Musk’s decision to fire expecting mothers and eliminate employee resource groups—such as Twitter’s Blackbirds, which represented the interests of its African-American staff—only undermines a company’s culture.

“It’s just chaos and destruction right now, and I think they will continue to bleed talent,” she told Fortune.

In a November survey of over 500 human resources professionals—in other words, those most familiar with prevailing job market trends—she found that 73% of respondents would not accept an HR job at Twitter. 

Moreover, when asked what they would do if they were already working there, 42% agreed with the statement they’d be furiously sending out their resume. Another 17% simply disagreed with the very premise of the scenario, checking the box "I’d have already quit."

Lykins pointed to the damning example of chief HR officer Kathleen Pacini, who resigned last month. “It’s a real statement when those in the C-Suite at Twitter that remained after the firings then leave voluntarily,” she said.

Because younger workers grew up with the experience of multiple booms and busts—first from the global financial crisis and then COVID—they are also predicted to be the first generations to suffer a lower standard of living than their parents.

Because of this, they are less likely to believe in the supposed virtues of the economic system they inherited, and prefer to work for those who share their values, including sustainability, mental and physical health and a better work-life balance.

“There are certain changes that occurred during the pandemic that may wane a little bit but won't go away.
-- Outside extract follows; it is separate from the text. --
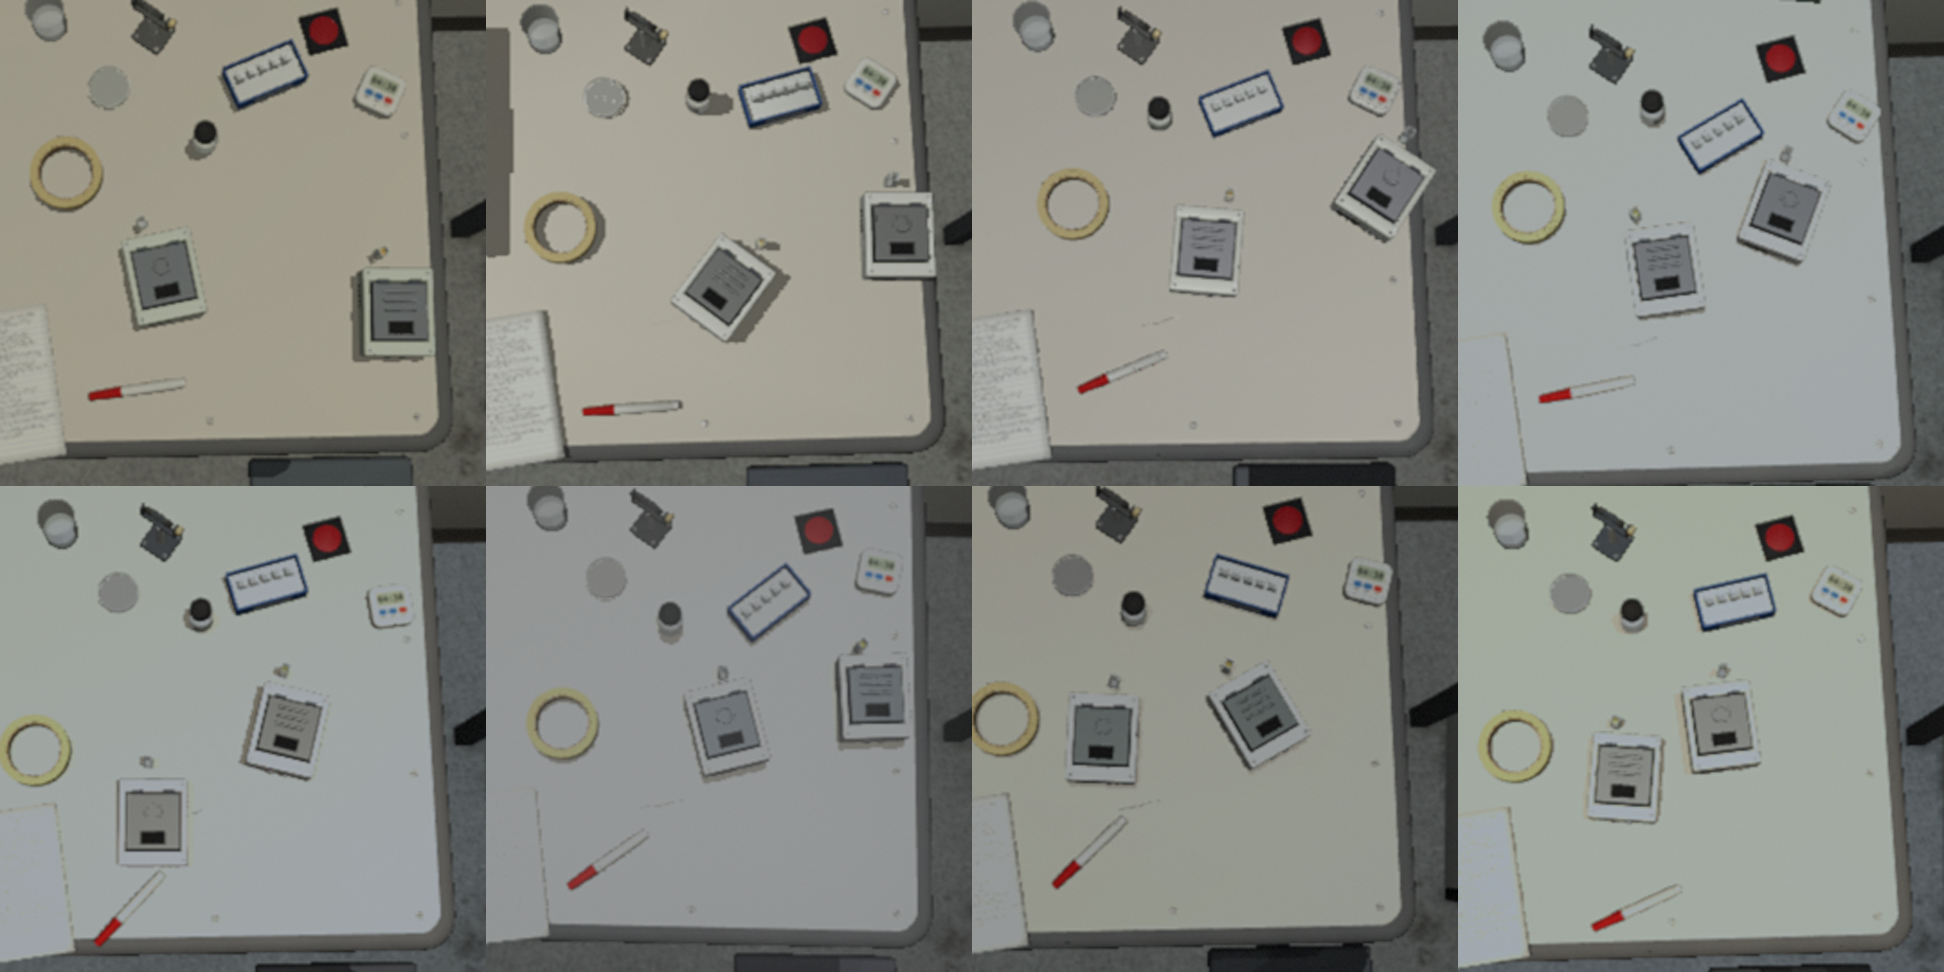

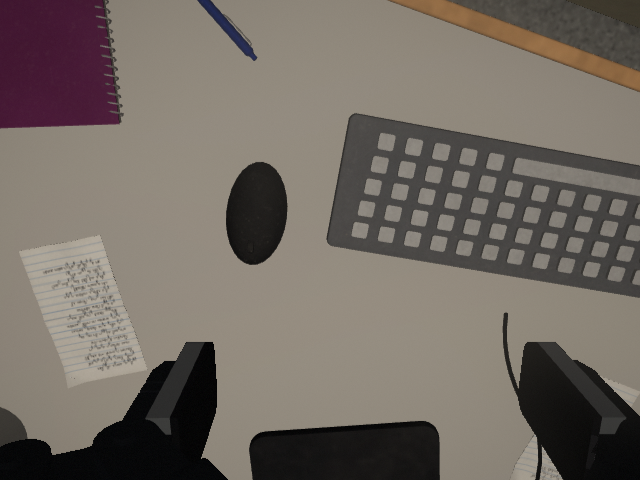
Especially when talking to millennial and Gen Z workers, they are not down with commuting to an office just to sit at a desk in a cubicle for 40 hours a week,” said Lykins.

Labor market still robust

For that reason, Musk may struggle to recruit if he acts as though the appeal of working backbreaking hours so his $44 billion Twitter investment doesn't go belly up is comparable to joining his SpaceX company to build rockets to Mars or help Tesla develop humanoid robots that might one day revolutionize our everyday lives. 

“I don’t see millions of people trying to come to Twitter in the same way they did for Tesla,” said Nuuwork’s Monson, referring to the 3 million applications Tesla received last year. “I don’t believe the new regime aligns well with the kind of people that want to work in media.”

Not all executives celebrate Musk’s “extreme hardcore” restructuring of Twitter as a blueprint for success, either.

Amanda Richardson of CoderPad, a technical assessment platform that aims to add transparency and fairness to the tech hiring practice, posted an open letter on LinkedIn to all the Twitter employees: please reach out for a job—from their living rooms, because that’s where all her staff work too.

“I don’t believe great work comes from things like printing out code at the end of the week, the number of hours spent in the office, or how many butts are on seats or heads on beds,” the CEO told Fortune

In her experience, it is efficiency that counts, not a soul-crushing regimen she likened to China’s 996 culture where people work from nine in the morning to nine at night six days a week. 

“Some of the best outcomes I’ve seen come from very little work,” says Richardson.

So the next time your boss has delusions of being the next Musk, employees should remember they are not alone. In a job market where the unemployment rate remains at historically low levels, there will always be other companies like CoderPad on the lookout for skilled workers.